Du côté de l’Atlantique, l’OIM a comptabilisé cette année 937 morts dans l’océan alors qu’ils tentaient de rejoindre l’archipel espagnol des Canaries. L’année dernière, 874 personnes avaient perdu la vie ou avaient disparu dans l’Atlantique.
Un chiffre sous-évalué aux yeux de l’ONG Caminando fronteras, qui surveille les flux migratoires dans la zone. Pour les six premiers mois de l’année, 1 851 décès ont été recensés par les humanitaires. Les données du deuxième semestre ne seront disponibles qu’en début d’année prochaine. “C’est une année horrible”, avait déclaré la présidente de l’association espagnole Helena Maleno au moment de la sortie du rapport début juillet.
Le nombre d’arrivées aux Canaries est quant à lui resté stable en 2021 : 21 656 migrants ont débarqué dans l’archipel cette année, contre 19 566 l’an dernier.
6/ En Grèce, davantage de murs dans les camps pour demandeurs d’asile
En 2021, la Grèce a entamé la construction de murs autour de plusieurs centres pour demandeurs d’asile. Le premier à s’être cloisonné est le camp de Ritsona, au nord d’Athènes, en juin. Sur les îles de la mer Égée, Samos a inauguré en septembre son centre fermé, suivi par celui de Kos et Leros le mois suivant.
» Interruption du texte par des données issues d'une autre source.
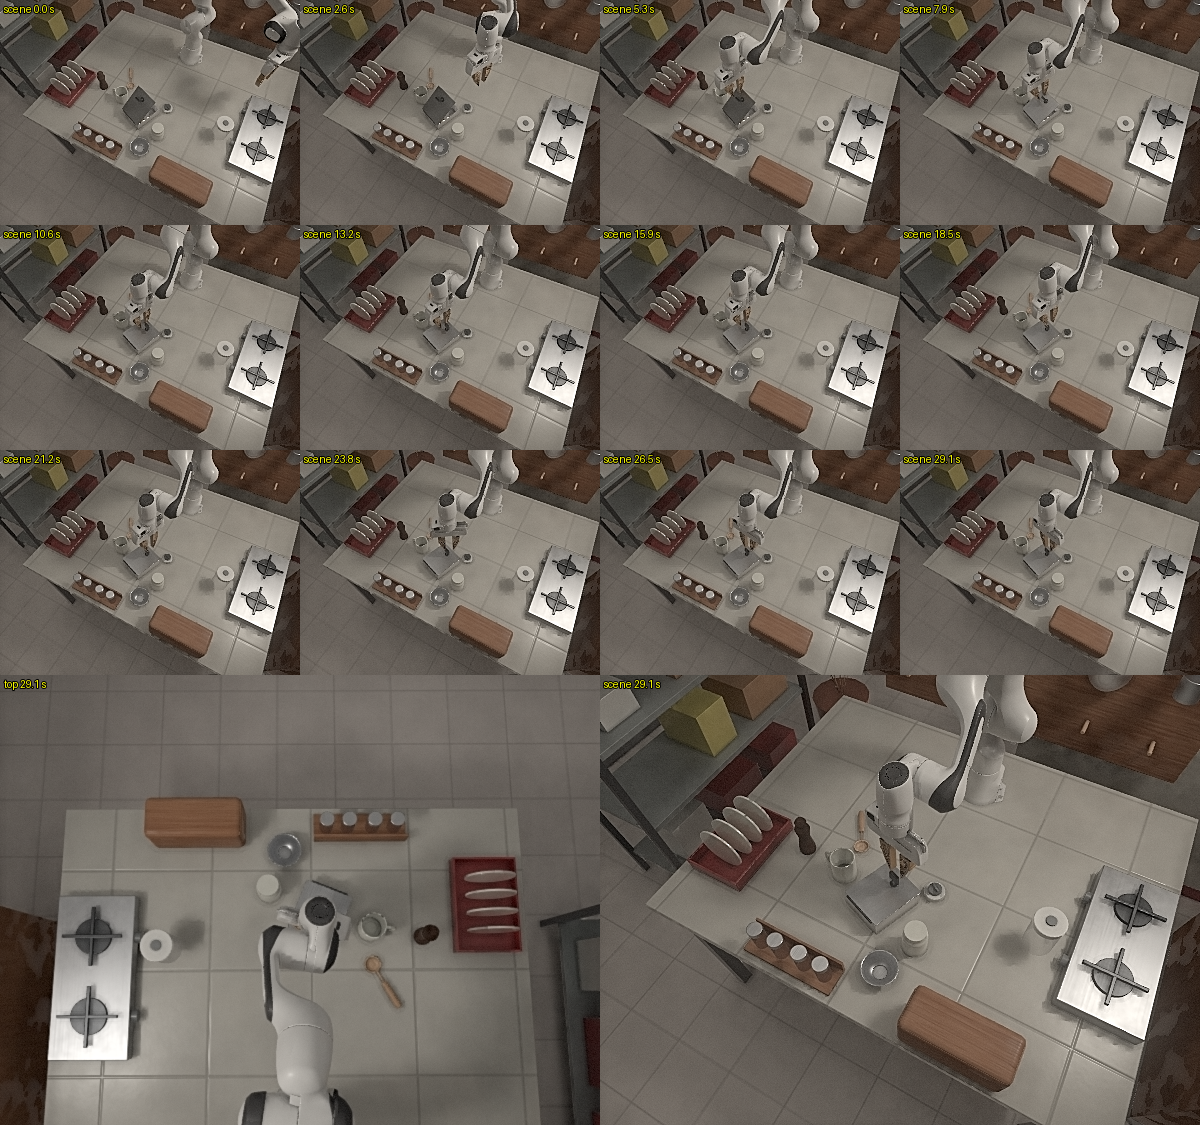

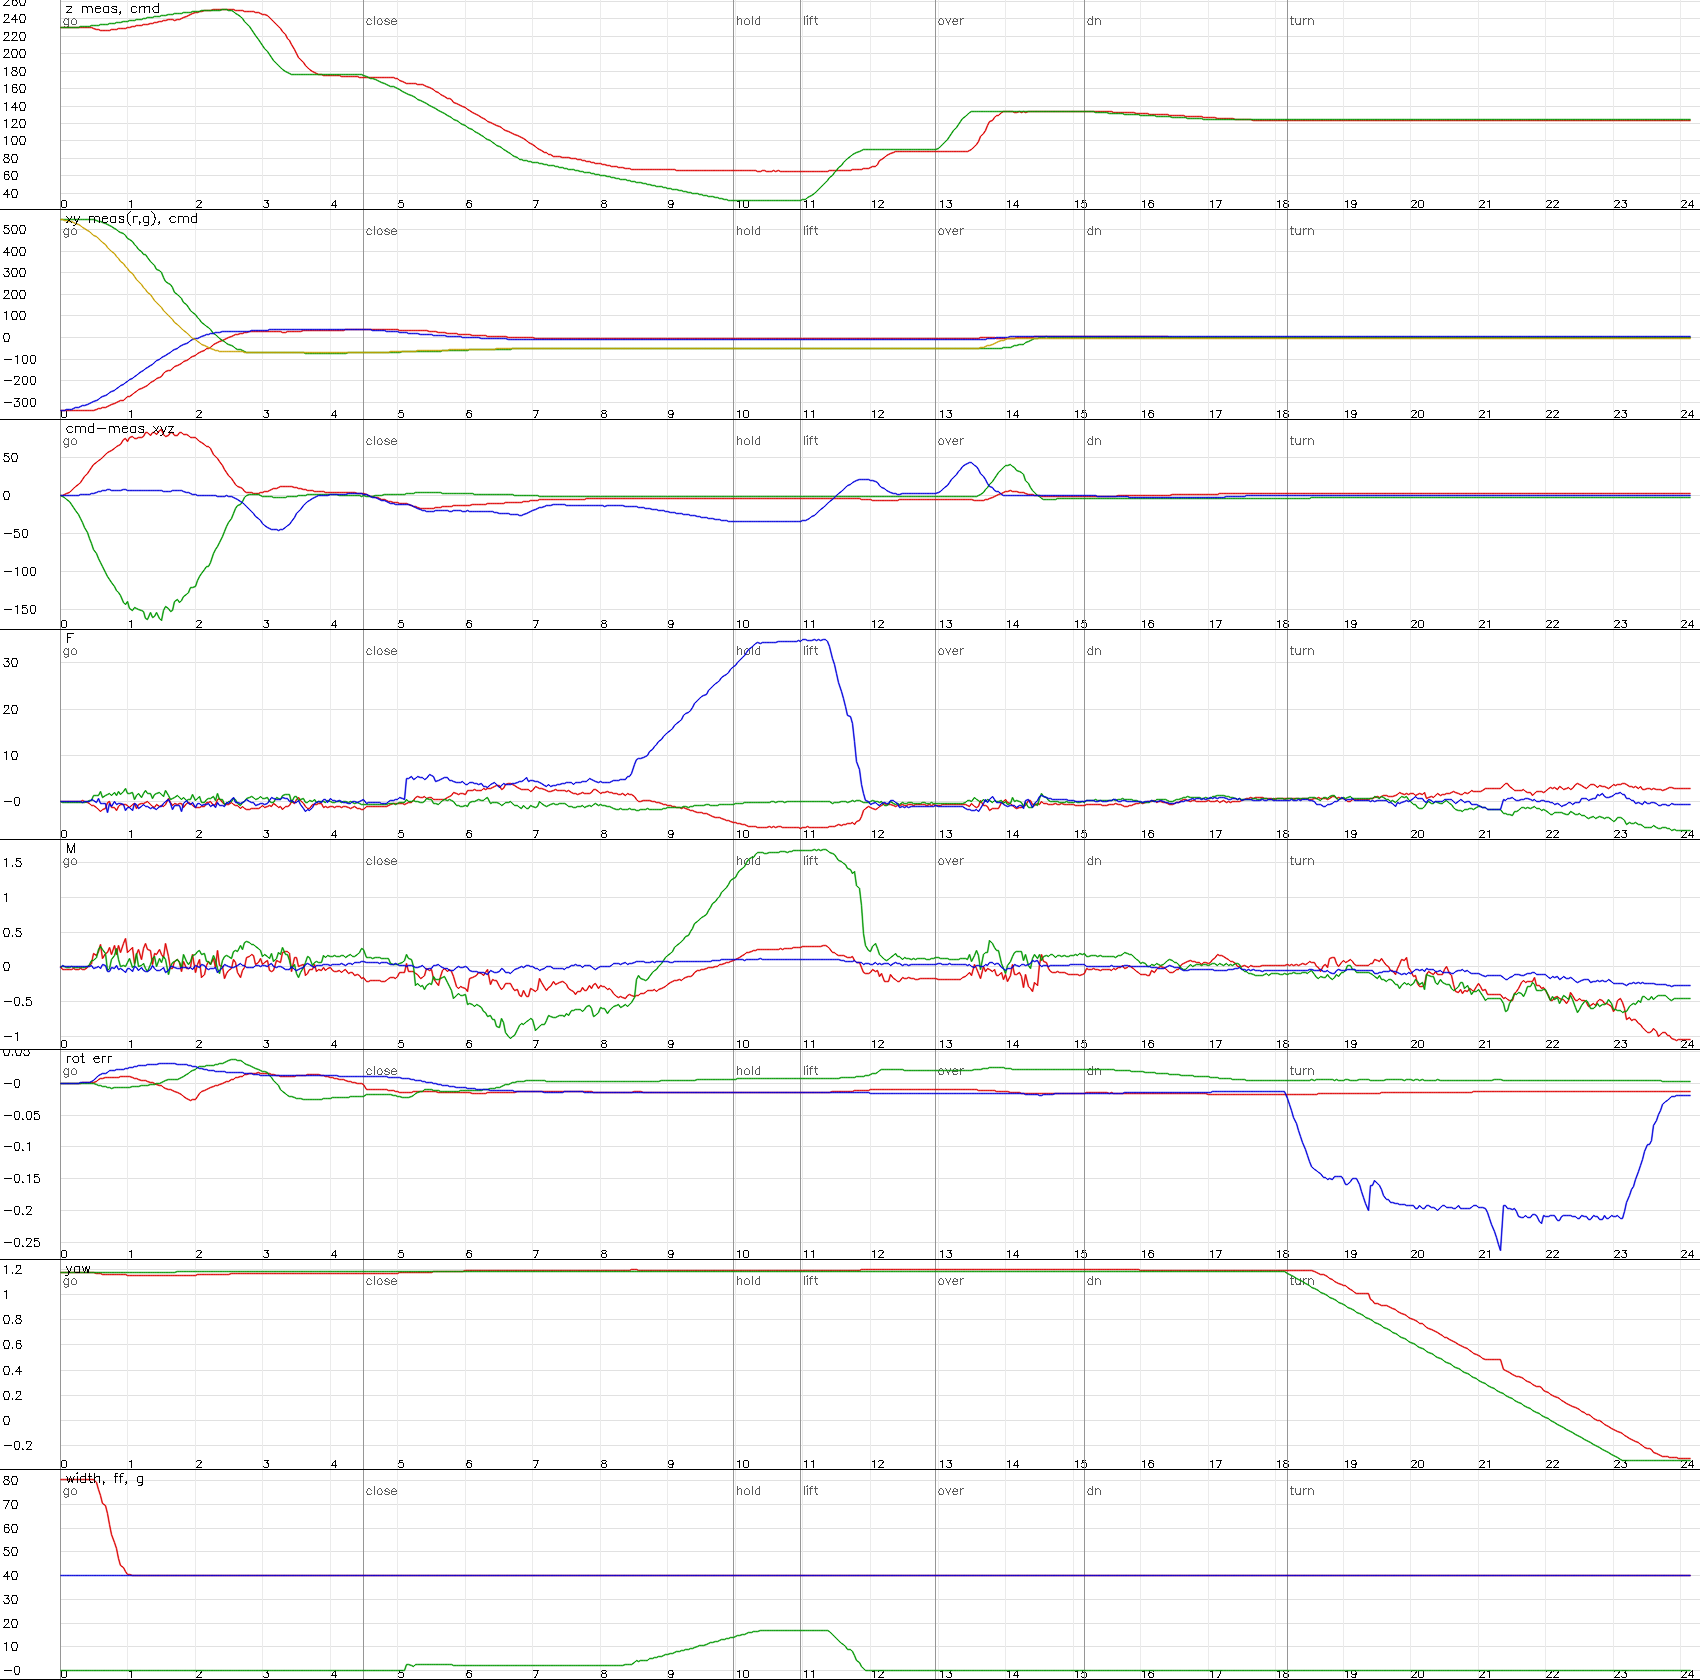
À terme, le gouvernement grec souhaite ouvrir deux autres camps sécurisés sur les îles de Lesbos et Chios. Ce projet est cofinancé par l’Union européenne, qui a investi 276 millions d’euros dans l’aménagement de ces nouvelles installations.
Cette stratégie d’enfermement est dénoncée par les ONG, qui alertent sur les conséquences psychiques et mentales sur les demandeurs d’asile. Comparés à des prisons, ces centres sont généralement éloignés des centres-villes. Un isolement qui marginalise encore plus les exilés, selon les humanitaires.